23/07/2026
“Mamá papá, ya no quiero ir a taekwondo… quiero jugar fútbol.”
Y la verdad…
Después de un Mundial, pasamos semanas viendo partidos, goles, comerciales, entrevistas, videos en TikTok, niños con playeras de sus selecciones favoritas y conversaciones de fútbol por todos lados.
Es normal que despierte curiosidad.
Pero justo aquí comienza el verdadero trabajo de los padres.
Antes de cambiar de deporte, vale la pena hacerse una pregunta:
¿A mi hijo realmente le gusta el fútbol… o simplemente está viviendo la emoción del momento?
No hay absolutamente nada malo con el fútbol. Es uno de los deportes más hermosos y apasionantes del mundo. Si un niño lo practica por diversión o como complemento de otra disciplina, puede ser una gran experiencia.

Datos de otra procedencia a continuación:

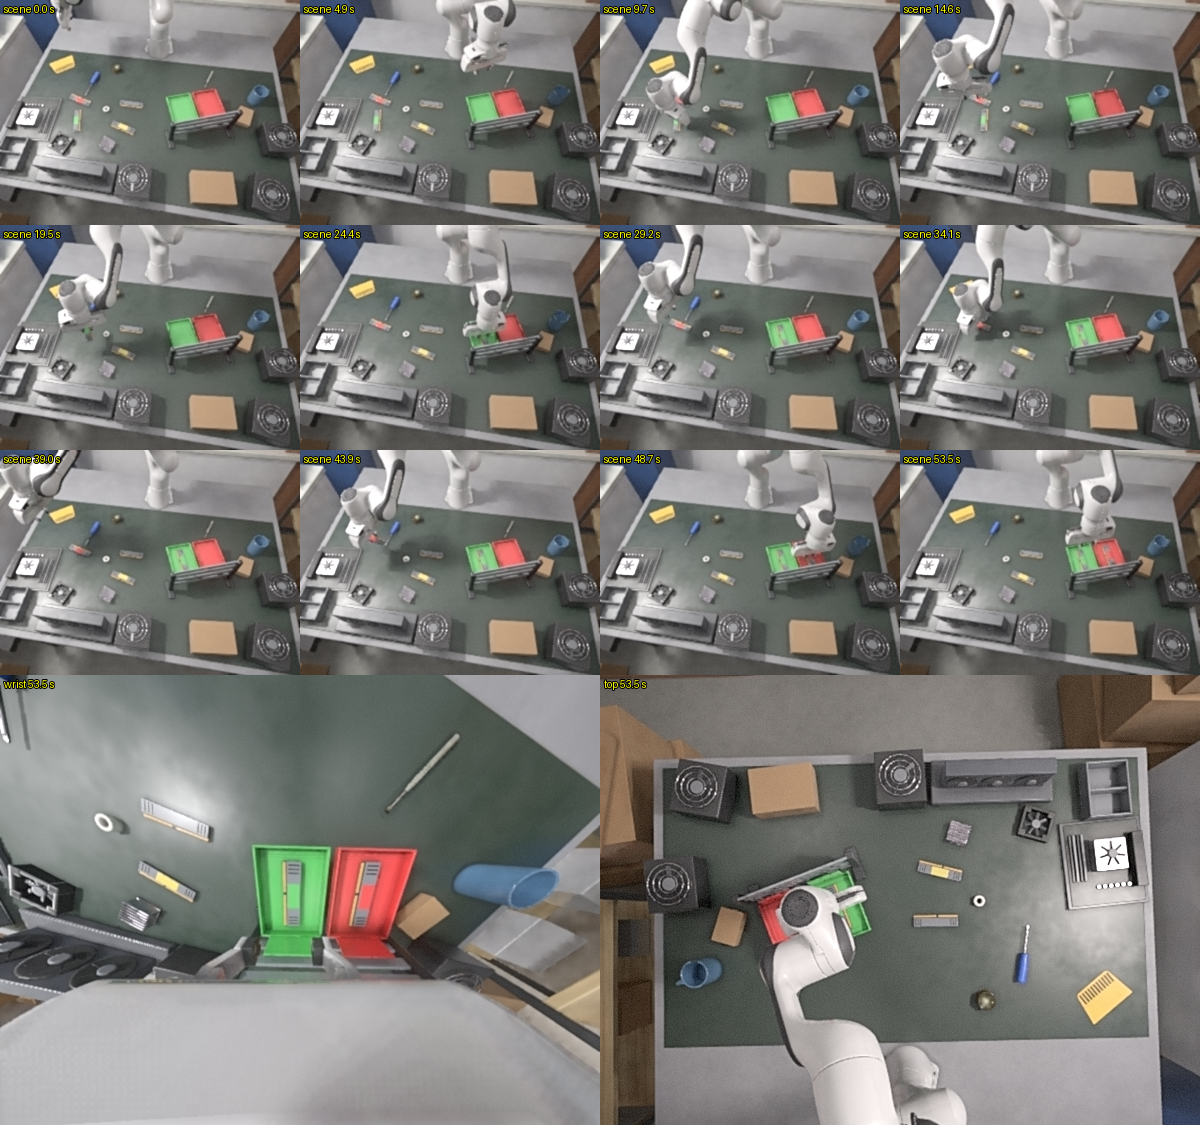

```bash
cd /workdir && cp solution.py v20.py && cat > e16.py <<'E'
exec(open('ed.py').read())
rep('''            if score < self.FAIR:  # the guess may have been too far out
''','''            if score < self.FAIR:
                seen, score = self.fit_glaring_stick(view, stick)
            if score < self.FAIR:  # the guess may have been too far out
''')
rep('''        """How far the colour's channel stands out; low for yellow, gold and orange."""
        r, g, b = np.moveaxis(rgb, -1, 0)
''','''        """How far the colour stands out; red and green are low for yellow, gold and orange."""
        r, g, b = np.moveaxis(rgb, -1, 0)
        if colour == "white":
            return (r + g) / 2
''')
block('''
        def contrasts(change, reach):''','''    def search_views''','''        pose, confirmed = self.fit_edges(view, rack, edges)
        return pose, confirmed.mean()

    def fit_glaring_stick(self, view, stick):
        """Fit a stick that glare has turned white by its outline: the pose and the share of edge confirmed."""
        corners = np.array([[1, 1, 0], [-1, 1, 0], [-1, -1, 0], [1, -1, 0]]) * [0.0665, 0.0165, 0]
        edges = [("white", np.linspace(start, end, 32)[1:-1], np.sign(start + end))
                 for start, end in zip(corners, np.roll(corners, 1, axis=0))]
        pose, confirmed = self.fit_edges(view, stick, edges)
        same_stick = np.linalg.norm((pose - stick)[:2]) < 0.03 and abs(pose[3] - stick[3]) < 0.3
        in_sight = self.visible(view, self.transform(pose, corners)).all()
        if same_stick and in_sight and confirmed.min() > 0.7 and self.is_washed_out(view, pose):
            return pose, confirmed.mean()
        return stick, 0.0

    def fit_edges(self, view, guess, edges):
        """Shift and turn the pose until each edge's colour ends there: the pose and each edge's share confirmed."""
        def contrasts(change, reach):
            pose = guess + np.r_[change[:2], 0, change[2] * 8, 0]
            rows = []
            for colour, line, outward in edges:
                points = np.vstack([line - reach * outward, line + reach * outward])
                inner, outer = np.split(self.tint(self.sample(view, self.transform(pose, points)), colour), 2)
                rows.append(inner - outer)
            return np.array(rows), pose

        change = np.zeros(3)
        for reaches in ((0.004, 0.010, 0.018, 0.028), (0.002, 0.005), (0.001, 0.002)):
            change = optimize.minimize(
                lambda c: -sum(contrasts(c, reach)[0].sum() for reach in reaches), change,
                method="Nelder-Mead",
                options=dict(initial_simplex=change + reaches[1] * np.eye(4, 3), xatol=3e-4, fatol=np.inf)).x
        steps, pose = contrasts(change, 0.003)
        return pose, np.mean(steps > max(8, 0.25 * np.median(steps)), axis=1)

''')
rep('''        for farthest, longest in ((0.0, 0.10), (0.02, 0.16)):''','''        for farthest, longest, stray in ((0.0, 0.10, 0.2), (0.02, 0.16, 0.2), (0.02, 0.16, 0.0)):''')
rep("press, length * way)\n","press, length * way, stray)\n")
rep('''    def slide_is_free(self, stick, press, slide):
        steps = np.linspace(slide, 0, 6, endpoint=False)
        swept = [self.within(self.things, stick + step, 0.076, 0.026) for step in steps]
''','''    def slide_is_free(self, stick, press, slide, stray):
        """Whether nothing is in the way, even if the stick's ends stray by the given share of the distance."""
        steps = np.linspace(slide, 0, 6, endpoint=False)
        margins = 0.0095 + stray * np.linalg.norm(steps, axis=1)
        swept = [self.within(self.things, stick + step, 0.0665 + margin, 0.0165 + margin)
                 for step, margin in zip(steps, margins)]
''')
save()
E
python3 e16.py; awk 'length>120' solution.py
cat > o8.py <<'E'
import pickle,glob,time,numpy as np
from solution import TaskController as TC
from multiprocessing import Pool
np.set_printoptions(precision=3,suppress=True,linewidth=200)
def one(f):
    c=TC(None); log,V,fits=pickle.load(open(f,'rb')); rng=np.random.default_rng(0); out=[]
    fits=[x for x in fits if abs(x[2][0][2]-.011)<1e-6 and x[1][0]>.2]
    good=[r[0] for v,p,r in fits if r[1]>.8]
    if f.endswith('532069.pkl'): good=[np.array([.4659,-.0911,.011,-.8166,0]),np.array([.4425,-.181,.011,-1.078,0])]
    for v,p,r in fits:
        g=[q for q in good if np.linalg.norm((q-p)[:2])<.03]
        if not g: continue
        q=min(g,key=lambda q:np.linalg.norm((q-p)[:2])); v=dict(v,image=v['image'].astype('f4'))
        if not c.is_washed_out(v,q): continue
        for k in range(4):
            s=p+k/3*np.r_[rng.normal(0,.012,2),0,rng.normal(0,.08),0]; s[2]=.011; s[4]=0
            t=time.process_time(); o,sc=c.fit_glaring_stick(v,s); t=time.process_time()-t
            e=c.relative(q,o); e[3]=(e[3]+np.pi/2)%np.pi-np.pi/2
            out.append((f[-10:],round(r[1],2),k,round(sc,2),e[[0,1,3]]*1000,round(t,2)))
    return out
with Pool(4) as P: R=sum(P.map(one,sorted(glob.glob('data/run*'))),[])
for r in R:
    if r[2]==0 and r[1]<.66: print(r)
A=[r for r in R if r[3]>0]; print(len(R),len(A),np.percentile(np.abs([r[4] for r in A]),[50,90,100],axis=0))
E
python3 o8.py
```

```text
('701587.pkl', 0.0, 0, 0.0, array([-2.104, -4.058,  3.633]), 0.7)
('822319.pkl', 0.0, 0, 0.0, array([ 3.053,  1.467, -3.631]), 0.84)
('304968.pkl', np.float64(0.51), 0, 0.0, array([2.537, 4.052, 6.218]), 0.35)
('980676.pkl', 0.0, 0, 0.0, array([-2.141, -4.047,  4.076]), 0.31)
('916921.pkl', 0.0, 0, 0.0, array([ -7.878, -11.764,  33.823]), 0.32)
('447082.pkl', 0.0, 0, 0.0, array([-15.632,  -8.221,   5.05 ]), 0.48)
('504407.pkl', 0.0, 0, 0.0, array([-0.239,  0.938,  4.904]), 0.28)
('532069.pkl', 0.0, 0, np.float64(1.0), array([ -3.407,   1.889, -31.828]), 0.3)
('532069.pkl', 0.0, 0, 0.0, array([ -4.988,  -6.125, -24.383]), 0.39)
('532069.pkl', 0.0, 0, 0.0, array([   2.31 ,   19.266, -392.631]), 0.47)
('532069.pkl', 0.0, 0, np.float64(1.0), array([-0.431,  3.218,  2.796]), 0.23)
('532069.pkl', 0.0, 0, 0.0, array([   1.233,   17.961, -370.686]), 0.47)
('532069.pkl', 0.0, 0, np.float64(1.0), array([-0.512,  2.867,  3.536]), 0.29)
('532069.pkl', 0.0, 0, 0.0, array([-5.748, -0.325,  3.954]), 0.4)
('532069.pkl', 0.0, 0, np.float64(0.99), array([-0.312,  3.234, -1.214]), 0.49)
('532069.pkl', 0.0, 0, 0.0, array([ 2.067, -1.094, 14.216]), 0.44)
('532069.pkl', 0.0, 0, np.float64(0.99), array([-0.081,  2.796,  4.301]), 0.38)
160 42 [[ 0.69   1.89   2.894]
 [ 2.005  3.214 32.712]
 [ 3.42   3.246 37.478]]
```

Sin embargo, como padres debemos preguntarnos algo más importante:
¿Qué queremos que el deporte deje en nuestros hijos?
Porque elegir un deporte no solo es elegir una actividad para las tardes.
Es elegir el tipo de formación que recibirán durante años.
El fútbol siempre estará presente: en la televisión, en la escuela, en las calles, con los amigos y en el trabajo.
Y claro que todos hemos imaginado, aunque sea por un momento, que nuestro hijo podría ser el próximo Messi.
Soñar no tiene nada de malo.
Pero más allá del sueño, conviene preguntarnos qué herramientas queremos darle para la vida.
¿Buscamos únicamente que juegue un deporte popular?
¿O buscamos una formación integral, donde aprenda disciplina, respeto, autocontrol, perseverancia, confianza en sí mismo y hasta defensa personal?
Al final, no se trata de decidir entre fútbol o taekwondo.
Se trata de elegir conscientemente qué tipo de persona queremos ayudar a formar.
Porque las modas pasan.
Los valores y el carácter permanecen toda la vida.